Sunday, March 15, 2009

Is Cheating Contagious?

Academic dishonesty in law school is no small matter.

As one author reports, "The concern and awareness about academic misconduct is not unwarranted. Integrity is a cornerstone of the legal profession and statistics concerning cheating are real. Surveys have shown that seventy percent of high school and college students admit to having engaged in some form of cheating, and that forty-five percent of law students admit to having cheated.” See Caroline P. Jacobson, Academic Misconduct and Bar Admissions: A Proposal for a Revised Standard, 20 Geo. J. Legal Ethics at 739 (2007).

But is cheating among students contagious?

According to an article on, new research suggests some interesting conclusions:

"The idea was to see how many of the students followed the cheater's example—to see if blatant dishonesty boosted cheating among students generally. And it did, dramatically. But the psychologists added another twist to the experiment: sometimes they had the actor wear the T shirt of a rival university, other times not. They wanted to see if the cheater's group identity—classmate or outsider—influenced the level of copycat cheating. That is, would students cheat more (or less) when they saw a rival cheat, as compared to seeing a compatriot cheat?

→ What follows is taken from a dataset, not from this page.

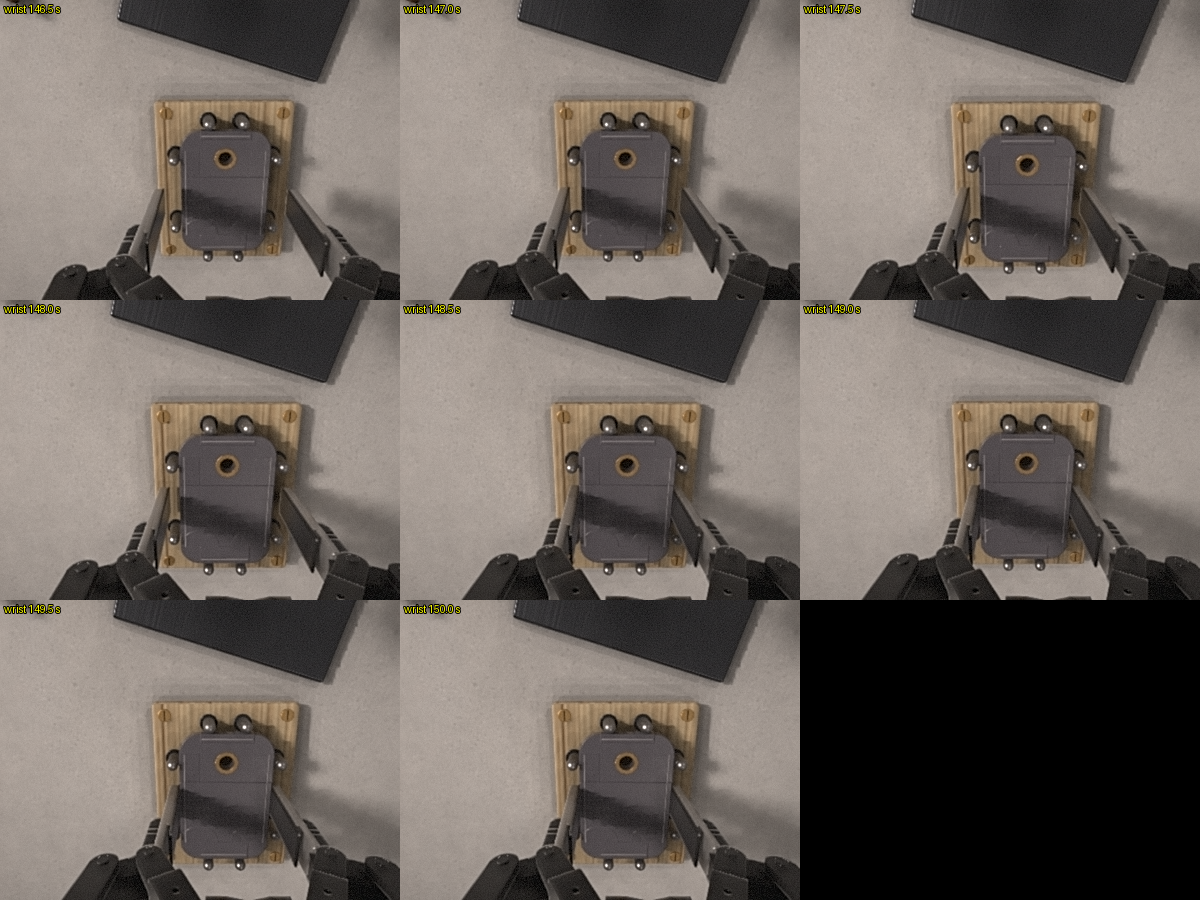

The results were unambiguous. As reported in the March issue of Psychological Science, fellow classmates had much more influence than outsiders. Indeed, seeing a rival cheat actually lowered the level of overall cheating slightly—compared to students who simply cheated on their own initiative, without any prodding. These findings argue against the "cold calculation" theory of cheating. After all, if the students only weighed the can-I-get-away-with-it factor, then they would have been influenced equally by the successful cheating of both compatriot and outsider. And they weren't."